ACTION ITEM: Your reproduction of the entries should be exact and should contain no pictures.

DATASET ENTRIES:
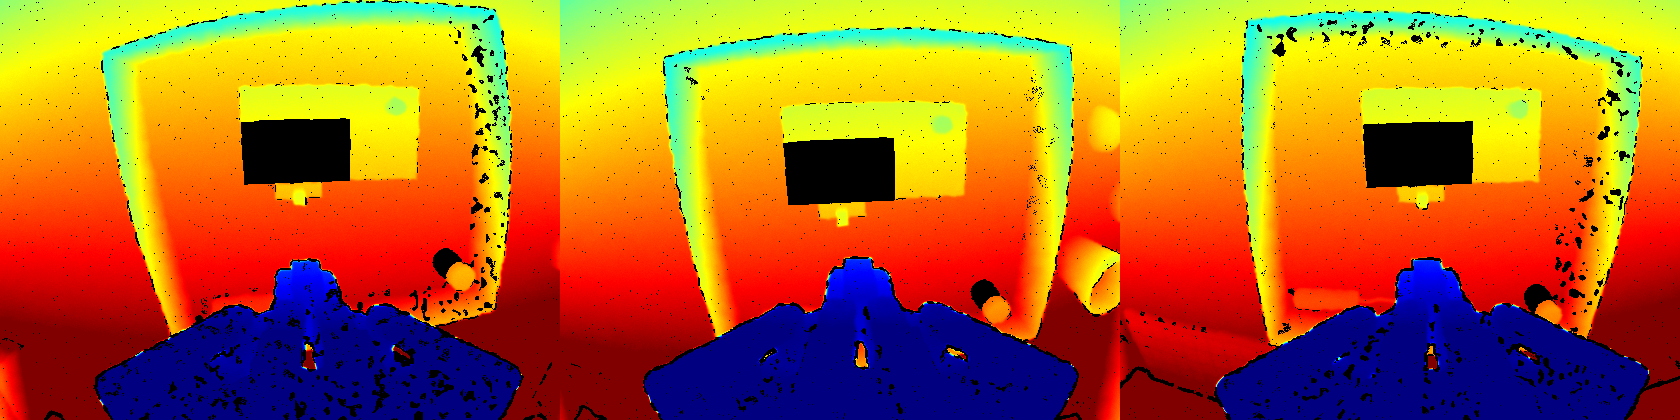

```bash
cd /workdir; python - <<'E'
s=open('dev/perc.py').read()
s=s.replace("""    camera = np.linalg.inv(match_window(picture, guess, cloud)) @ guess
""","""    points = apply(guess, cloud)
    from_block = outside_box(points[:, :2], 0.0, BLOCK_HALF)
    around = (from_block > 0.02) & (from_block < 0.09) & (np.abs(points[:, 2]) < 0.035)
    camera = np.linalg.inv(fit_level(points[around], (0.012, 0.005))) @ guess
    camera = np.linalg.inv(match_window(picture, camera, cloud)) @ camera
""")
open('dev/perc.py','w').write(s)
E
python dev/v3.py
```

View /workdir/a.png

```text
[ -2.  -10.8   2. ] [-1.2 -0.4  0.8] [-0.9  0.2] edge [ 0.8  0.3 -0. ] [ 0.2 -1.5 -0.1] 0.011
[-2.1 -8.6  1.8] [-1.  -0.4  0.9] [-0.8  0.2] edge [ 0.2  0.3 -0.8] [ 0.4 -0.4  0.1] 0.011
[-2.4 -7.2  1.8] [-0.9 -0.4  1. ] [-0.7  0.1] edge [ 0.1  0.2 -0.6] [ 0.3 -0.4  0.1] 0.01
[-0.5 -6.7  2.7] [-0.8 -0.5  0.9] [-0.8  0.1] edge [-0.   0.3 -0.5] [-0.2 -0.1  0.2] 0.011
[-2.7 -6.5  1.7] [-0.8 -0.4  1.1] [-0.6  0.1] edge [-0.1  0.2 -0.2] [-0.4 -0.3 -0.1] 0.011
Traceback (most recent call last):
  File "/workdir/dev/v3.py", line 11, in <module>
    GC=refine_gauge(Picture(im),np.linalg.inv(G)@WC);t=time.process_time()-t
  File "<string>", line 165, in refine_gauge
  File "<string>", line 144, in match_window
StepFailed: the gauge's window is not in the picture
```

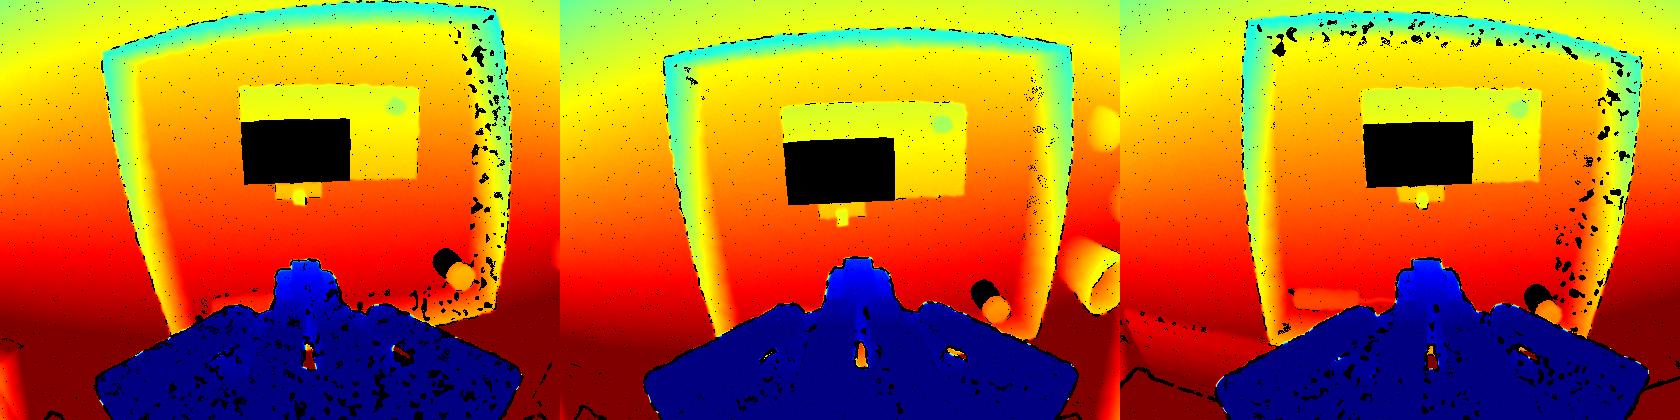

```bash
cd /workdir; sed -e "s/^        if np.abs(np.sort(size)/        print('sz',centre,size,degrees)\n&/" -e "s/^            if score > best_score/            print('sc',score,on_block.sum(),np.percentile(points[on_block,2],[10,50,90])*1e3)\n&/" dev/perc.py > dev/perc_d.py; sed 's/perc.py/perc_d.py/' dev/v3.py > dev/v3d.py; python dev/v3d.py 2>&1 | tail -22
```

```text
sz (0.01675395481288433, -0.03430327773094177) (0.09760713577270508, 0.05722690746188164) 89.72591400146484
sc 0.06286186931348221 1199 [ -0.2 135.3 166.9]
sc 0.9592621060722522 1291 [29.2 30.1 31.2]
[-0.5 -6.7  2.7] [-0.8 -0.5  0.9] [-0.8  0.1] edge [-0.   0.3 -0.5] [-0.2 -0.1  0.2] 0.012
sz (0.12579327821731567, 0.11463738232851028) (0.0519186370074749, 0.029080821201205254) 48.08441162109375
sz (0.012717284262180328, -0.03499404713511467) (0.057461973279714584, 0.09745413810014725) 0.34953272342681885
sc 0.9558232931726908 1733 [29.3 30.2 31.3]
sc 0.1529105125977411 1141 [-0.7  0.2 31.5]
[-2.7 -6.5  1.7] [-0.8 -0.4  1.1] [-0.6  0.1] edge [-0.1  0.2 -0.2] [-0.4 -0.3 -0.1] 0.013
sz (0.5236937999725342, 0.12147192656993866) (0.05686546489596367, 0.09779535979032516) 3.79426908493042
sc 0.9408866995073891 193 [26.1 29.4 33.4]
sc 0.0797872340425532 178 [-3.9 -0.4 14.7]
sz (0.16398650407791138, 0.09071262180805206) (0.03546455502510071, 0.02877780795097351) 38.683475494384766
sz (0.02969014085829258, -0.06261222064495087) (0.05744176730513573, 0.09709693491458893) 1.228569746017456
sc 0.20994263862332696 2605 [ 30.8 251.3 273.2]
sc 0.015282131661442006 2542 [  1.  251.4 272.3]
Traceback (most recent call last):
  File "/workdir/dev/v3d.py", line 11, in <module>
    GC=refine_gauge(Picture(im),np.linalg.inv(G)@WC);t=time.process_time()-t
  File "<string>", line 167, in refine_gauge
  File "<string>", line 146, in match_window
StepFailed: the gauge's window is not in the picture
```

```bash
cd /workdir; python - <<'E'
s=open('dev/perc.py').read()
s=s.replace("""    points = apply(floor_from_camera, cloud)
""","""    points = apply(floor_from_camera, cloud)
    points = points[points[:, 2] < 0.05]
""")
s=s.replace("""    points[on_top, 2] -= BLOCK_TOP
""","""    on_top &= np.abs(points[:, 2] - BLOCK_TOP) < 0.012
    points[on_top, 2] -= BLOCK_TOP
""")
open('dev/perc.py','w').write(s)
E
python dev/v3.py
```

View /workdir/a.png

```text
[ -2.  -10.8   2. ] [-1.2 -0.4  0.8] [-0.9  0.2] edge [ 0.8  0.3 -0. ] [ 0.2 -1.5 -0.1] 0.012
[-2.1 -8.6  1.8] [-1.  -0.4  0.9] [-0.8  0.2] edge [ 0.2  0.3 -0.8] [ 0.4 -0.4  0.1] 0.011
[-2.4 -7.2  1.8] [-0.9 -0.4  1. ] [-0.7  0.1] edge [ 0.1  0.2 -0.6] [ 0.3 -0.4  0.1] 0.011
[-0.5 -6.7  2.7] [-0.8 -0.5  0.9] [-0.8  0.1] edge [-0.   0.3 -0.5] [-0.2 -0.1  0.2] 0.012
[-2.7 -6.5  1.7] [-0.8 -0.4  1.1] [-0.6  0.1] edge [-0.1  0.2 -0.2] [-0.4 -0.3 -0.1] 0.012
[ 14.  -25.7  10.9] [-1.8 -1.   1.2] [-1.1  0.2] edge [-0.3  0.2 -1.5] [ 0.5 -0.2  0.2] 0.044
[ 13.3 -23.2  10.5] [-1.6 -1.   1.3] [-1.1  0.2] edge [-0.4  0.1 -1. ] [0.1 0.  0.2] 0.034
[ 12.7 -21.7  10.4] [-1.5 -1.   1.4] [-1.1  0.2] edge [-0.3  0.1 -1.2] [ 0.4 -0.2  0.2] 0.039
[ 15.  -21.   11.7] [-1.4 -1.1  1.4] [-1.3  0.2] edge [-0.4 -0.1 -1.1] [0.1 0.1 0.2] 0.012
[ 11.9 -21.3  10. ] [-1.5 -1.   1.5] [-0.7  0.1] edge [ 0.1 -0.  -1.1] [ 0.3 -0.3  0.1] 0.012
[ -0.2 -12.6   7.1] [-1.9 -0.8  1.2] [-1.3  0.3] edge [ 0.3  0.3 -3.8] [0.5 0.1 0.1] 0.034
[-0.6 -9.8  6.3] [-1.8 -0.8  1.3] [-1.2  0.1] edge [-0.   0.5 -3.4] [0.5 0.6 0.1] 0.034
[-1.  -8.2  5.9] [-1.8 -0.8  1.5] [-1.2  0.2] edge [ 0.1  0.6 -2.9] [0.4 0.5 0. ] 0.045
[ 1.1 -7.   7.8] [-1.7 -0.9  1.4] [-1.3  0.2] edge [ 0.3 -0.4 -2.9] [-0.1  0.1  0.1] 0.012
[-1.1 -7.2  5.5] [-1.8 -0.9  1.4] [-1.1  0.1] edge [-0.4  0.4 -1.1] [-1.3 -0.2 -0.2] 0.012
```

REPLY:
```bash
cd /workdir; python - <<'E'
s=open('dev/perc.py').read()
s=s.replace("""    camera = np.linalg.inv(match_window(picture, guess, cloud)) @ guess
""","""    points = apply(guess, cloud)
    from_block = outside_box(points[:, :2], 0.0, BLOCK_HALF)
    around = (from_block > 0.02) & (from_block < 0.09) & (np.abs(points[:, 2]) < 0.035)
    camera = np.linalg.inv(fit_level(points[around], (0.012, 0.005))) @ guess
    camera = np.linalg.inv(match_window(picture, camera, cloud)) @ camera
""")
open('dev/perc.py','w').write(s)
E
python dev/v3.py
```

View /workdir/a.png

```text
[ -2.  -10.8   2. ] [-1.2 -0.4  0.8] [-0.9  0.2] edge [ 0.8  0.3 -0. ] [ 0.2 -1.5 -0.1] 0.011
[-2.1 -8.6  1.8] [-1.  -0.4  0.9] [-0.8  0.2] edge [ 0.2  0.3 -0.8] [ 0.4 -0.4  0.1] 0.011
[-2.4 -7.2  1.8] [-0.9 -0.4  1. ] [-0.7  0.1] edge [ 0.1  0.2 -0.6] [ 0.3 -0.4  0.1] 0.01
[-0.5 -6.7  2.7] [-0.8 -0.5  0.9] [-0.8  0.1] edge [-0.   0.3 -0.5] [-0.2 -0.1  0.2] 0.011
[-2.7 -6.5  1.7] [-0.8 -0.4  1.1] [-0.6  0.1] edge [-0.1  0.2 -0.2] [-0.4 -0.3 -0.1] 0.011
Traceback (most recent call last):
  File "/workdir/dev/v3.py", line 11, in <module>
    GC=refine_gauge(Picture(im),np.linalg.inv(G)@WC);t=time.process_time()-t
  File "<string>", line 165, in refine_gauge
  File "<string>", line 144, in match_window
StepFailed: the gauge's window is not in the picture
```


```bash
cd /workdir; sed -e "s/^        if np.abs(np.sort(size)/        print('sz',centre,size,degrees)\n&/" -e "s/^            if score > best_score/            print('sc',score,on_block.sum(),np.percentile(points[on_block,2],[10,50,90])*1e3)\n&/" dev/perc.py > dev/perc_d.py; sed 's/perc.py/perc_d.py/' dev/v3.py > dev/v3d.py; python dev/v3d.py 2>&1 | tail -22
```

```text
sz (0.01675395481288433, -0.03430327773094177) (0.09760713577270508, 0.05722690746188164) 89.72591400146484
sc 0.06286186931348221 1199 [ -0.2 135.3 166.9]
sc 0.9592621060722522 1291 [29.2 30.1 31.2]
[-0.5 -6.7  2.7] [-0.8 -0.5  0.9] [-0.8  0.1] edge [-0.   0.3 -0.5] [-0.2 -0.1  0.2] 0.012
sz (0.12579327821731567, 0.11463738232851028) (0.0519186370074749, 0.029080821201205254) 48.08441162109375
sz (0.012717284262180328, -0.03499404713511467) (0.057461973279714584, 0.09745413810014725) 0.34953272342681885
sc 0.9558232931726908 1733 [29.3 30.2 31.3]
sc 0.1529105125977411 1141 [-0.7  0.2 31.5]
[-2.7 -6.5  1.7] [-0.8 -0.4  1.1] [-0.6  0.1] edge [-0.1  0.2 -0.2] [-0.4 -0.3 -0.1] 0.013
sz (0.5236937999725342, 0.12147192656993866) (0.05686546489596367, 0.09779535979032516) 3.79426908493042
sc 0.9408866995073891 193 [26.1 29.4 33.4]
sc 0.0797872340425532 178 [-3.9 -0.4 14.7]
sz (0.16398650407791138, 0.09071262180805206) (0.03546455502510071, 0.02877780795097351) 38.683475494384766
sz (0.02969014085829258, -0.06261222064495087) (0.05744176730513573, 0.09709693491458893) 1.228569746017456
sc 0.20994263862332696 2605 [ 30.8 251.3 273.2]
sc 0.015282131661442006 2542 [  1.  251.4 272.3]
Traceback (most recent call last):
  File "/workdir/dev/v3d.py", line 11, in <module>
    GC=refine_gauge(Picture(im),np.linalg.inv(G)@WC);t=time.process_time()-t
  File "<string>", line 167, in refine_gauge
  File "<string>", line 146, in match_window
StepFailed: the gauge's window is not in the picture
```

```bash
cd /workdir; python - <<'E'
s=open('dev/perc.py').read()
s=s.replace("""    points = apply(floor_from_camera, cloud)
""","""    points = apply(floor_from_camera, cloud)
    points = points[points[:, 2] < 0.05]
""")
s=s.replace("""    points[on_top, 2] -= BLOCK_TOP
""","""    on_top &= np.abs(points[:, 2] - BLOCK_TOP) < 0.012
    points[on_top, 2] -= BLOCK_TOP
""")
open('dev/perc.py','w').write(s)
E
python dev/v3.py
```

View /workdir/a.png

```text
[ -2.  -10.8   2. ] [-1.2 -0.4  0.8] [-0.9  0.2] edge [ 0.8  0.3 -0. ] [ 0.2 -1.5 -0.1] 0.012
[-2.1 -8.6  1.8] [-1.  -0.4  0.9] [-0.8  0.2] edge [ 0.2  0.3 -0.8] [ 0.4 -0.4  0.1] 0.011
[-2.4 -7.2  1.8] [-0.9 -0.4  1. ] [-0.7  0.1] edge [ 0.1  0.2 -0.6] [ 0.3 -0.4  0.1] 0.011
[-0.5 -6.7  2.7] [-0.8 -0.5  0.9] [-0.8  0.1] edge [-0.   0.3 -0.5] [-0.2 -0.1  0.2] 0.012
[-2.7 -6.5  1.7] [-0.8 -0.4  1.1] [-0.6  0.1] edge [-0.1  0.2 -0.2] [-0.4 -0.3 -0.1] 0.012
[ 14.  -25.7  10.9] [-1.8 -1.   1.2] [-1.1  0.2] edge [-0.3  0.2 -1.5] [ 0.5 -0.2  0.2] 0.044
[ 13.3 -23.2  10.5] [-1.6 -1.   1.3] [-1.1  0.2] edge [-0.4  0.1 -1. ] [0.1 0.  0.2] 0.034
[ 12.7 -21.7  10.4] [-1.5 -1.   1.4] [-1.1  0.2] edge [-0.3  0.1 -1.2] [ 0.4 -0.2  0.2] 0.039
[ 15.  -21.   11.7] [-1.4 -1.1  1.4] [-1.3  0.2] edge [-0.4 -0.1 -1.1] [0.1 0.1 0.2] 0.012
[ 11.9 -21.3  10. ] [-1.5 -1.   1.5] [-0.7  0.1] edge [ 0.1 -0.  -1.1] [ 0.3 -0.3  0.1] 0.012
[ -0.2 -12.6   7.1] [-1.9 -0.8  1.2] [-1.3  0.3] edge [ 0.3  0.3 -3.8] [0.5 0.1 0.1] 0.034
[-0.6 -9.8  6.3] [-1.8 -0.8  1.3] [-1.2  0.1] edge [-0.   0.5 -3.4] [0.5 0.6 0.1] 0.034
[-1.  -8.2  5.9] [-1.8 -0.8  1.5] [-1.2  0.2] edge [ 0.1  0.6 -2.9] [0.4 0.5 0. ] 0.045
[ 1.1 -7.   7.8] [-1.7 -0.9  1.4] [-1.3  0.2] edge [ 0.3 -0.4 -2.9] [-0.1  0.1  0.1] 0.012
[-1.1 -7.2  5.5] [-1.8 -0.9  1.4] [-1.1  0.1] edge [-0.4  0.4 -1.1] [-1.3 -0.2 -0.2] 0.012
```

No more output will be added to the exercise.